Goodbye stranger it's been nice. Hope you find your paradise. その日の朝は早かった。 *** 太陽が真上に昇る頃には、大地の温度も出発時とは比べ物にならないくらいに熱を膿んでいた。 その街は小さかったが、疲れた馬の脚を休めるには、自分も含めて喉の乾きを潤すには充分だった。 旅人が立ち寄ることが多いのか、数件並んだ店ではそれなりの装備が補充出来そうだった。 一呼吸入れるつもりで、マイクロトフは太陽の元ずっと被っていたフードを外した。 「遠くから来たね。」 腰を下ろした茶屋で、飲み物を運んで来た中年の女性がなまりのある言葉でそう言った。 「分かりますか」 「この辺りに黒髪はいないよ」 だからフードを外してから自分を振り返る人間が増えたのか。マイクロトフは微笑で応えた。 「上のほうから来たのかい。鼻の頭が真っ赤になっちまってるねえ」 言われてそっと触れてみれば、ぴりっとした痺れのような痛みを感じる。 陽に焼け過ぎて軽い火傷になっているようだ。 「薬を持ってきてあげるよ」 「すいません」 ちょっと待ってな、と女性が店の奥に引っ込み、マイクロトフは暫し冷えた飲み物を含みながらぼんやりと視線を巡らせていた。 生まれ育った国を出てから、これで何日目になっただろうか。 道程が長くなる程に暑くなる大気と共に、胸の高鳴りも強くなる。 あと幾日進むのだろうか。 「ほら、塗っときな。

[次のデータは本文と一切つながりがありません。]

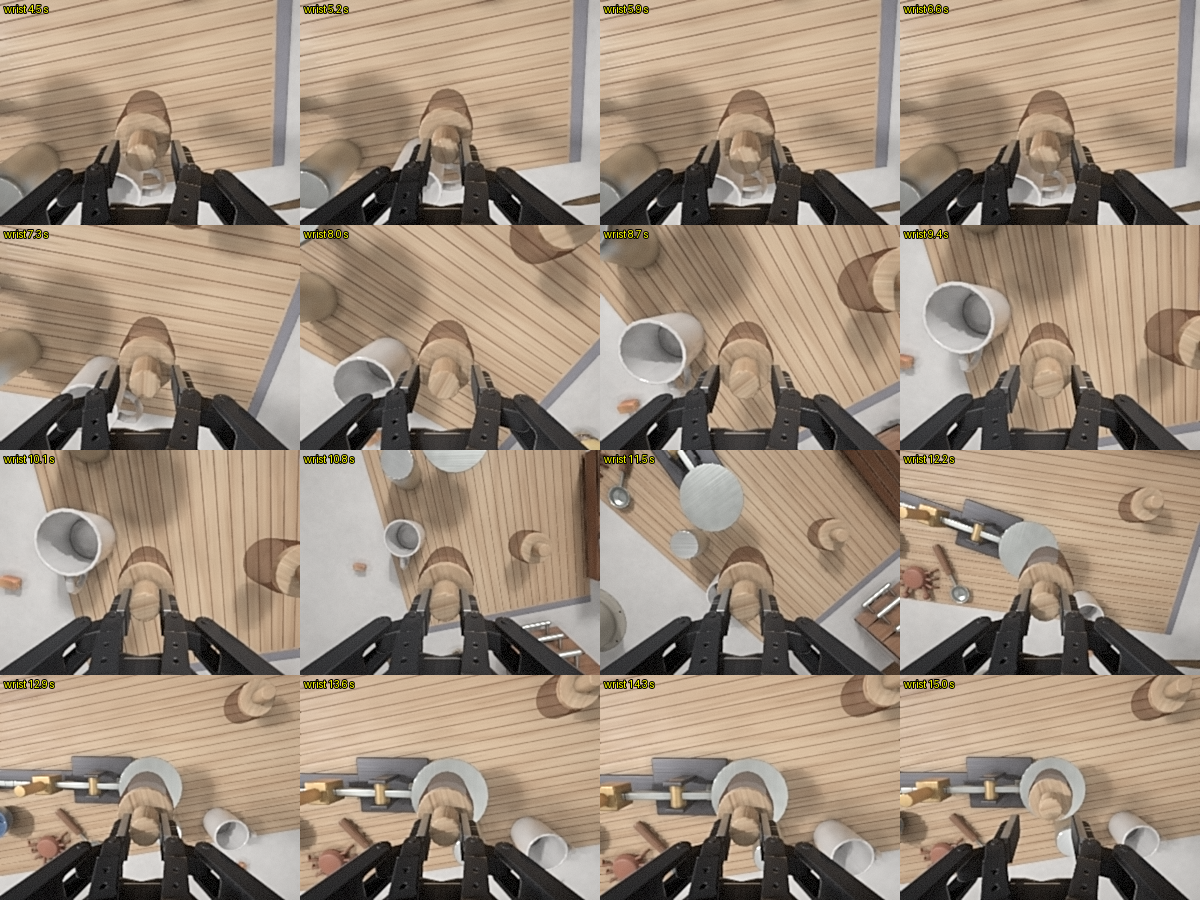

まだ暫く行くのかい。」 「ええ、もう少し下るつもりです」 「こっから先は険しいよ。一人旅だと何かと不憫だろうに」 「……いえ、先に独りで越えて行った奴がいるのです。大丈夫ですよ」 そうかい、と相槌を打つ女性は対して興味がないようだった。 マイクロトフは受け取った塗り薬を鼻の頭に擦り込んで、丁寧に御礼を告げる。 「それでは、そろそろ出ます」 「気につけて行きな」 「有難うございます」 旅人の出発に慣れた面持ちの女性に見送られ、マイクロトフは店を出た。 さて、もう一歩き。 愛馬は少し不服そうだったが、その身体を優しく叩いて宥めてやる。 「すまんな、もう少し行こう。明日になると天気が崩れる」 進める内に行けるところまで行こう。 彼にできて俺にできない筈がない。 マイクロトフは力強く馬に跨がった。 国を出てから何日経っただろうか、不粋な男を追いかけて。 大地はますます暑くなり、この胸もじわじと熱くなる。 とうに迷いは消えた。 追うなと言うのならば、その手で息の根をとめてもらおうか。 「逃がさんぞ」 たとえ幾日過ぎようとも。 *** 陽もくれる茜の空、半円の光を崖の頂上から馬と共に見下ろした。 この景色は彼も眺めたに違いない――震えを覚える程の強烈な確信に、この崖を夜になるまでに越えて見せようとマイクロトフは手綱に力を込めた。 きっともうすぐだ。 燃える空に馬の嘶きがひとつ。 Goodbye stranger it's been nice. Hope your dreams will all come true. |
暑中お見舞いという文ではありませんが、御挨拶の気持ちを込めて。
今年は暑い夏が多いようです。お体にはお気をつけて…
これからもよろしくお願い致します。
2001.08.06 蒼玻玲拝
↑当時の文そのまま残してみました。
ちょっと暑苦しい青騎士団長。これは赤でも逃げられん。
案外気に入ってたお話です。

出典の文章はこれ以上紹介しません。